Читаем Духота полностью

Бычий Хлоп, сконфузясь, засеменил вперёд. Потом обернулся:

– Как вас зовут?

– Олимпиада.

– А по отчеству?

– Ну, Олимпиада Никаноровна… Журавлёва.

– Очень приятно. Будем знакомы.

И, назвав себя, юркнул в кабинет от огорошенной домработницы. Через минуту в кабинете вился, как таракан перед гусем, недреманный секретарь.

Бычий Хлоп радушно поздоровался с ним и сказал:

– Вы только подумайте, до чего правы древние ваятели!

Секретарь изобразил на лице почтительное внимание и подумал, что вождь говорит о бронзовой фигурке на письменном столе. То была волосатая горилла с оттопыренными ушами. Одной лапой обезьяна почёсывала выпуклую лодыжку, другой держала череп человека, чуть с удивлением всматриваясь в пустые глазницы. Безделушку подарил врагу капиталистов американец-миллионер, сказав, что по мнению африканского пролетариата, череп предка обладает магической силой и даёт тому, кто им владеет, власть почти над всем миром.

Но вождь, видимо, говорил о чём-то другом.

– Древние лепили из глины условно трактованные фигурки: пышный бюст, бёдра, объёмистый живот и – почти полное отсутствие головы! Или, если она была, то едва намечалась… Давайте бумаги. Что у вас?

Быстро пробежав глазами несколько листов, глава государства уставился на секретаря в упор:

– Расстрелов мало. Я – за расстрел по такому делу! Что с этими… ну, теми, что в Екатеринбурге?

Почёсывая кривым мизинцем кончик волосатого носа, секретарь вторично доложил, что вся семья, включая государя, государыню и детей, согласно постановлению провинциальных властей, пущена в расход.

Профессор-медик, к которому Бычий Хлоп обратился вчера за средством от бессонницы и с которым он чуть не до хрипоты спорил о текущем положении в стране, на прощанье, после паузы, вымолвил:

– Кант считал… убийство монарха, отрёкшегося от престола, преступлением… остающимся навеки… и совершенно неизгладимым… ни на этом, ни на том свете…
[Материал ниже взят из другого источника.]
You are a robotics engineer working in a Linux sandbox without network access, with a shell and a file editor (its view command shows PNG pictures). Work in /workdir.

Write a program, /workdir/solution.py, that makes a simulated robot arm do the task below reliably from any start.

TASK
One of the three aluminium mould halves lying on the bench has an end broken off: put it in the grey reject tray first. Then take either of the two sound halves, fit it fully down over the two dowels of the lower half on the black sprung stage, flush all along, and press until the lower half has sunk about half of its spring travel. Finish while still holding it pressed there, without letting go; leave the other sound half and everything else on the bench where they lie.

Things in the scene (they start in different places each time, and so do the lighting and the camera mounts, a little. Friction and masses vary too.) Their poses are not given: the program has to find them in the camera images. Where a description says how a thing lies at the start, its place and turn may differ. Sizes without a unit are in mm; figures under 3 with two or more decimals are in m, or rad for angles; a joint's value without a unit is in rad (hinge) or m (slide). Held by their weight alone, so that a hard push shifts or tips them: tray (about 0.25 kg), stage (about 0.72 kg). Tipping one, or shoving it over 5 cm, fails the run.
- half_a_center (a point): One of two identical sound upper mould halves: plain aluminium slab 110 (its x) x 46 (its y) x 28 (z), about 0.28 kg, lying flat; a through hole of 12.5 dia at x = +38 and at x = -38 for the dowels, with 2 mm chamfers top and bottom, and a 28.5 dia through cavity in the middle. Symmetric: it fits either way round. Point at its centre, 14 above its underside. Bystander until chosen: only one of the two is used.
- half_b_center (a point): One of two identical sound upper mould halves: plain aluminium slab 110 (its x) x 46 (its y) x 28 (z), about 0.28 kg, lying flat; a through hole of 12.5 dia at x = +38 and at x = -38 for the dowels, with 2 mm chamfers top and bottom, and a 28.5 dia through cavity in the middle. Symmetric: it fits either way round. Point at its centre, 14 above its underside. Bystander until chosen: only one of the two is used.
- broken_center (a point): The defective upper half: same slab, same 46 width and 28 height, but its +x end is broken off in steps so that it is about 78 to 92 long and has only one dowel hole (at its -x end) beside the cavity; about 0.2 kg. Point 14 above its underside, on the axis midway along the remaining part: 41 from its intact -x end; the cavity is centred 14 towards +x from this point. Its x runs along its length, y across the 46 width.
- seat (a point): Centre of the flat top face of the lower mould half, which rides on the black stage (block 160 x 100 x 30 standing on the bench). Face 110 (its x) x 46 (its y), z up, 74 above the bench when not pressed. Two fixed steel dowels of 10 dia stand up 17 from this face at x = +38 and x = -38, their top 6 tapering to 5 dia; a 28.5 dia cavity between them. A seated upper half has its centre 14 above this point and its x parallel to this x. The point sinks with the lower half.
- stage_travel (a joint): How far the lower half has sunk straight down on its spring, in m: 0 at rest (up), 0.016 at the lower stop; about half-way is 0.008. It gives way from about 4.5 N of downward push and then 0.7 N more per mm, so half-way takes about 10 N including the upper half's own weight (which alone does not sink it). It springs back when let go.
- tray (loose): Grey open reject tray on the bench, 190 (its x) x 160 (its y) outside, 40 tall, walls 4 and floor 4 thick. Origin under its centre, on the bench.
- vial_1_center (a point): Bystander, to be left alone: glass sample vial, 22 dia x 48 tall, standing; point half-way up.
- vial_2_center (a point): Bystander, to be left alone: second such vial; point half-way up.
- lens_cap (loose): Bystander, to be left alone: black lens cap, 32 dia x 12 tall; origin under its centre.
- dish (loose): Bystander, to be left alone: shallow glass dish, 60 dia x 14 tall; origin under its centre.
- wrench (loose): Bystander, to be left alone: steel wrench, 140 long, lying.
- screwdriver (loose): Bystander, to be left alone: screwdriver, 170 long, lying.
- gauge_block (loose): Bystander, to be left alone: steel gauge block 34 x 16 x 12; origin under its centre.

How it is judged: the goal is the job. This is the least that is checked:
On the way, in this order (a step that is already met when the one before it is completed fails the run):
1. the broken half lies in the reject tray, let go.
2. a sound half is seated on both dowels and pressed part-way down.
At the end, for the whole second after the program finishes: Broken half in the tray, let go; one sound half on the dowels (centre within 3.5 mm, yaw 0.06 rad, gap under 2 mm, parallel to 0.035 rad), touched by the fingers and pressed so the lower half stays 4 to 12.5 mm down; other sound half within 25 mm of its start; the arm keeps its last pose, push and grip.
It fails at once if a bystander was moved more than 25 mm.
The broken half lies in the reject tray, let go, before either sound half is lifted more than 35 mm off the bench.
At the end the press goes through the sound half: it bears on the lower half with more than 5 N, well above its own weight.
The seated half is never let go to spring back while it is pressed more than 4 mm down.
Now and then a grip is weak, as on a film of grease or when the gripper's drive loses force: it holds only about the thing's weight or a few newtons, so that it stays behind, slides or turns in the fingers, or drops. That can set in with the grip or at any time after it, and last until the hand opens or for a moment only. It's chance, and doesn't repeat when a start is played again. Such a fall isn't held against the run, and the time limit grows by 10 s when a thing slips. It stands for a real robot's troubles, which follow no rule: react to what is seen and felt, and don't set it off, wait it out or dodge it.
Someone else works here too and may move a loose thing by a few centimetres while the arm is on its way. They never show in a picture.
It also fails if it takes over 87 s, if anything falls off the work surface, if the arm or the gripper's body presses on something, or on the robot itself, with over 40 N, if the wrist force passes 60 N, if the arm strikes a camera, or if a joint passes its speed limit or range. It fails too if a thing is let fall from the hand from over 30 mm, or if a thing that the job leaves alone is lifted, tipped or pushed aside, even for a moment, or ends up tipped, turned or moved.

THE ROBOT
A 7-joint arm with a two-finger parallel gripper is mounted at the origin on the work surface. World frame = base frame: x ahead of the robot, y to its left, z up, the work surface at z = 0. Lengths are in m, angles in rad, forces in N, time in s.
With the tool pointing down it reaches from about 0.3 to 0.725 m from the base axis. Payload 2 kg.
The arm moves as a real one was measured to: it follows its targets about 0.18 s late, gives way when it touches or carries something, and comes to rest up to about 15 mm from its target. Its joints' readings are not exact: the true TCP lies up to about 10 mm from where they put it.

– Да что вы носитесь с Кантом, этой кабинетной тундрой! – взорвался Бычий Хлоп. – Вы лучше у моей жены спросите, как бы она расправилась с ним!

Профессор знал, что пожилой узкогрудый Кант в истрёпанном, однако, опрятном сюртуке от такой дамы, как Минога, бегал бы с одной конспиративной квартиры на другую… Канту не давал покоя крикливый петух, которого сосед ни за какие деньги не хотел продать (в глубине души возмущаясь, что философ намеревался отправить крылатого вокалиста в суп)… Канту мотали нервы тюремные лицемеры – уголовники, распевавшие во всю глотку псалмы в кутузке, торчавшей рядом с домом, где жил мало кем понимаемый мыслитель… Не то евреи, не то пруссаки, тающие от истомной признательности к великому современнику, поднесли земляку, кажется, к шестидесятилетию, аляповатый брелок: на одной стороне медали – сутулый профиль сухопарого кенигсбергца, на другой – силуэт падающей Пизанской башни (весьма двусмысленный символ, учитывая старость отца «Критики чистого разума»)… Но это всё же было лучше, чем перспектива попасть в руки живой супруги русского диктатора, вскользь и всего, видимо, разок что-то читавшего из сочинений Канта.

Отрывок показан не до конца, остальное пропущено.